The smart money has decided there will be no rate cut today by the RBA and the AUD has firmed ahead of the announcement. But there are reasons for the RBA to put a cut back on the agenda and renewed price falls in its key commodity markets may encourage the RBA to re-instate a preference for a lower AUD.  Strength in the AUD on a no cut announcement may be fleeting and it is likely to fall if the RBA inserts even a modest easing bias into the statement.

Reasons for the RBA to revert to an easing bias

The Australian rates market has convinced itself there will not be a rate cut today mainly because there has not been any sage newspaper reporter predicting one, and some of the more prescient economists are suggesting not enough has changed to warrant a cut after a relatively neutral policy statement one-month earlier at which the RBA noted improvement in non-mining sectors of the economy.
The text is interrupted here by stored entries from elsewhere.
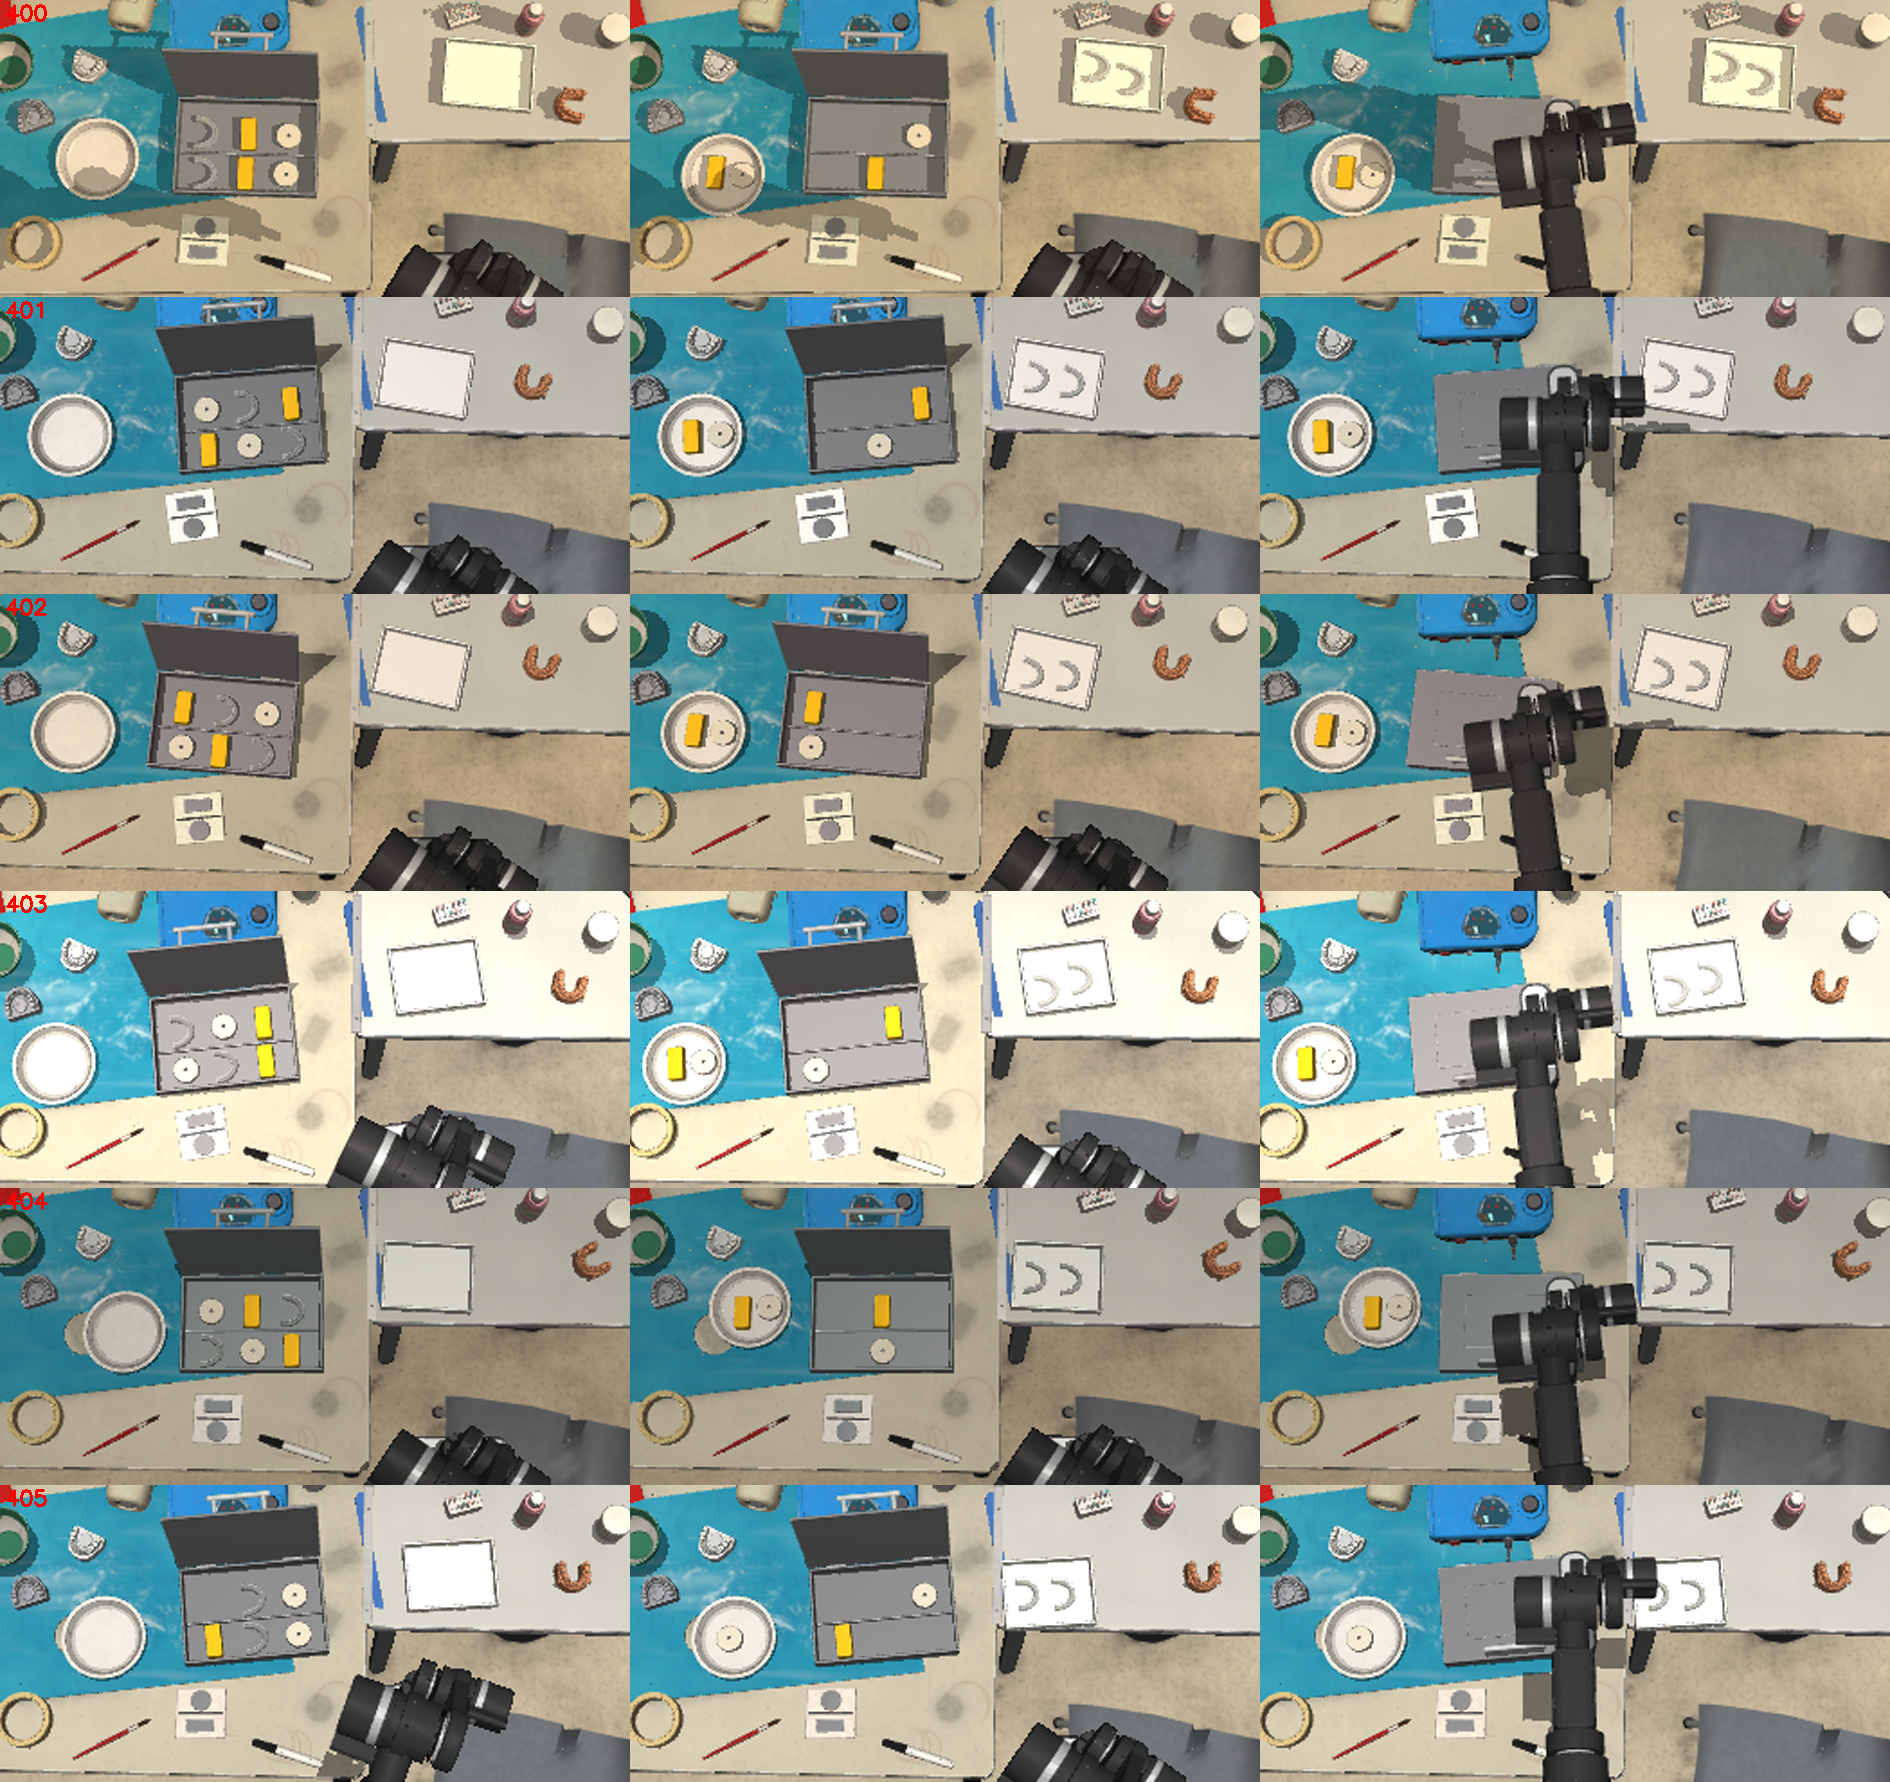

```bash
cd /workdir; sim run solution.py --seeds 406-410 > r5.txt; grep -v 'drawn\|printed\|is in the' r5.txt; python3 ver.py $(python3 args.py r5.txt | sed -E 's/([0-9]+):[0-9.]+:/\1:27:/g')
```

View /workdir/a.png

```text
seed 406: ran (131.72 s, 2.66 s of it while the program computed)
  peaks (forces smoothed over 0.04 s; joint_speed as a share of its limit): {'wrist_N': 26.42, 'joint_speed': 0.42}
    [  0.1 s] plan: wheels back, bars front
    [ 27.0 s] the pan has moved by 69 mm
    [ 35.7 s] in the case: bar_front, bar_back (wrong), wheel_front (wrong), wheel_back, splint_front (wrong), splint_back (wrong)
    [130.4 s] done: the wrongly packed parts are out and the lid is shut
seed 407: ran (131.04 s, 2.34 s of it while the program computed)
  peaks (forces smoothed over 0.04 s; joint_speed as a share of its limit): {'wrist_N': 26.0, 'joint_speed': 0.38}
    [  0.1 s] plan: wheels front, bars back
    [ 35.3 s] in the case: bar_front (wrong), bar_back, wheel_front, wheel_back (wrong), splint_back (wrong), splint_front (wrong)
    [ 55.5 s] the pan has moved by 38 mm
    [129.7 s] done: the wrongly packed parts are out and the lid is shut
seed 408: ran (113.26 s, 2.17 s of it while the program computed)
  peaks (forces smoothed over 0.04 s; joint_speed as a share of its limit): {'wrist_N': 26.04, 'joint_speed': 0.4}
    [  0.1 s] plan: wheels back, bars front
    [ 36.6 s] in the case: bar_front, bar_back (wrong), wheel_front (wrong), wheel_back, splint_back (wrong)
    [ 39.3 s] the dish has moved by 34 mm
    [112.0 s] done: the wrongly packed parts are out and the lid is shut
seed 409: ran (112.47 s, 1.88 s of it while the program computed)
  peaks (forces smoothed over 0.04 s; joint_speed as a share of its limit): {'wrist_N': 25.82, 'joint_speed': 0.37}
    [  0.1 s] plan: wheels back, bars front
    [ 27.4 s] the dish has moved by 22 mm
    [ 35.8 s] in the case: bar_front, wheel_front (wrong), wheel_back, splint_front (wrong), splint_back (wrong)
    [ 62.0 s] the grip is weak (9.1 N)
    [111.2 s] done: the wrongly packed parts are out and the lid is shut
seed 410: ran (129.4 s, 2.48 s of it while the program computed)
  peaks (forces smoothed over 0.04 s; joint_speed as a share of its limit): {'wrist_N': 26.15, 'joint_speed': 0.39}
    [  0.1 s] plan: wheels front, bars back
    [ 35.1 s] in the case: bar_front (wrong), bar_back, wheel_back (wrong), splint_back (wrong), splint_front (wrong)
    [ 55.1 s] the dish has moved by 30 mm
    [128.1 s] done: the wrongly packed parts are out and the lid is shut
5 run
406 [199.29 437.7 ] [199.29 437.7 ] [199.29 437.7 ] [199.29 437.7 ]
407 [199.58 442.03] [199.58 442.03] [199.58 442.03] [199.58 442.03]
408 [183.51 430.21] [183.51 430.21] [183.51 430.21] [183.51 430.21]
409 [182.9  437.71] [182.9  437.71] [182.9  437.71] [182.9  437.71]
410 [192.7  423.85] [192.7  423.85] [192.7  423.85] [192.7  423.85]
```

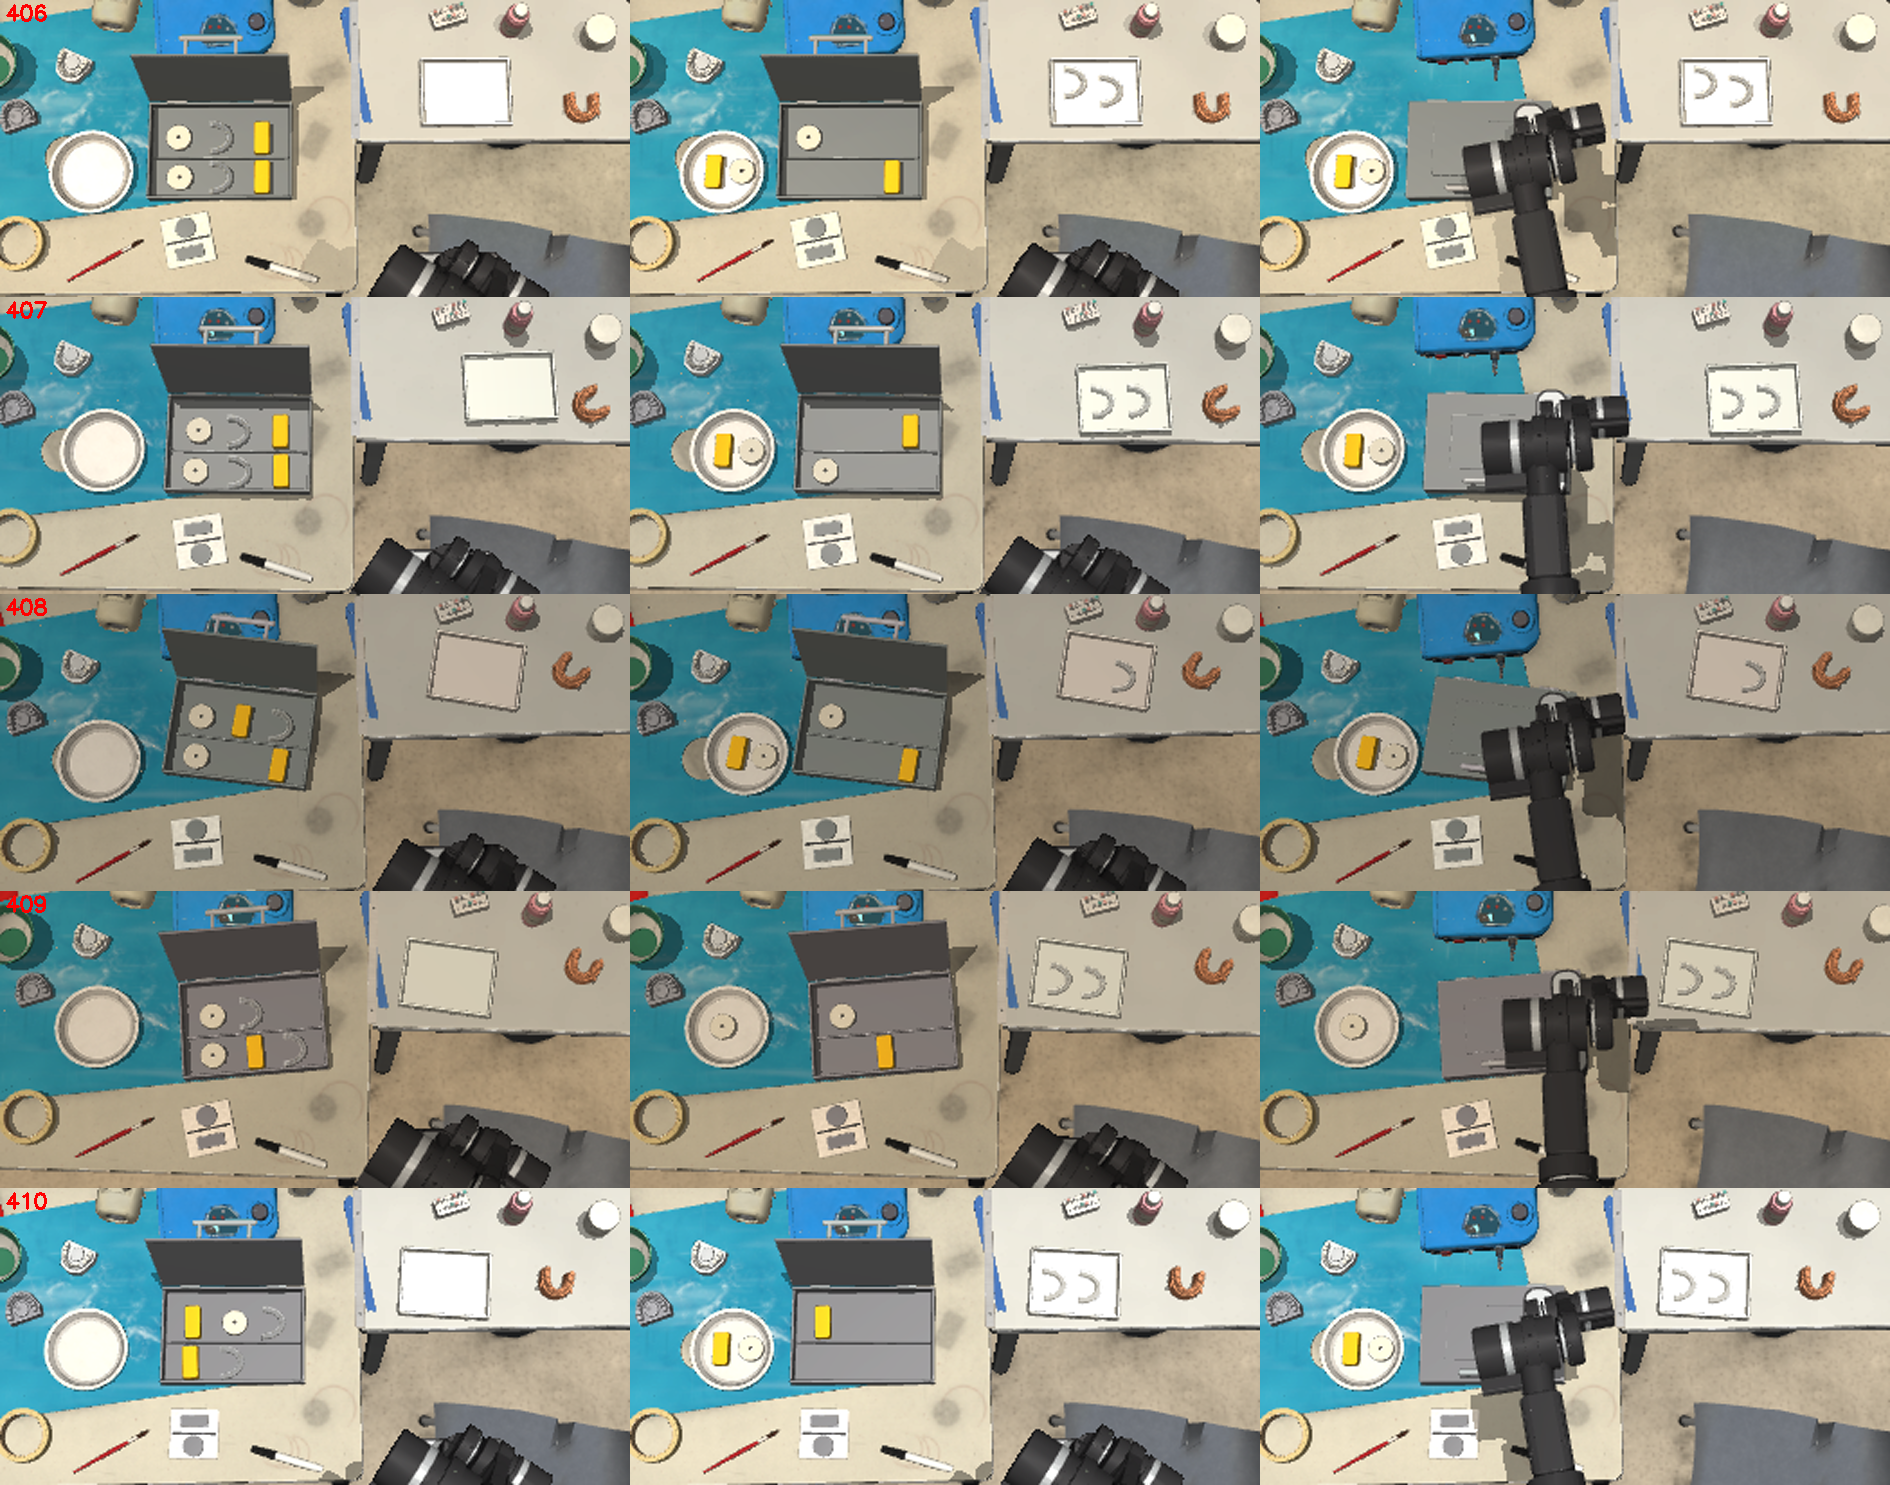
There are three key developments since the previous RBA meeting that have raised the prospect that the RBA may cut rates again.  Large banks have raised their variable mortgage rates by between 10 to 20bp, the CPI inflation data was significantly lower than expected, and Australian commodity prices have weakened, threatening to make new lows.

In light of these developments, even if the RBA leave rates on hold today, it may insert an easing bias into the report and it may re-engage in talking the exchange rate lower.

RBA may re-engage in currency jawboning

In the 6 October policy statement the RBA said: “The Australian dollar is adjusting to the significant declines in key commodity prices.”  In the minutes from this meeting, released on 20 October, it said, “This rebalancing [from resources to non-mining] was being increasingly supported by the depreciation of the Australian dollar, which had led to a noticeable increase in net service exports over the past year.”

These somewhat up-beat assessments helped support the AUD after the last meeting.  The chart below shows the AUD TWI, AUD/USD and CBA Australian commodity price index.

Capture

The AUD is little changed since the previous meeting and commodity prices are somewhat lower.  Perhaps ominously commodities are retesting the lows for the year, threatening to undermine sentiment more significantly as the market links weaker commodity prices to reports of weaker than expected industrial production and fixed asset investment in China.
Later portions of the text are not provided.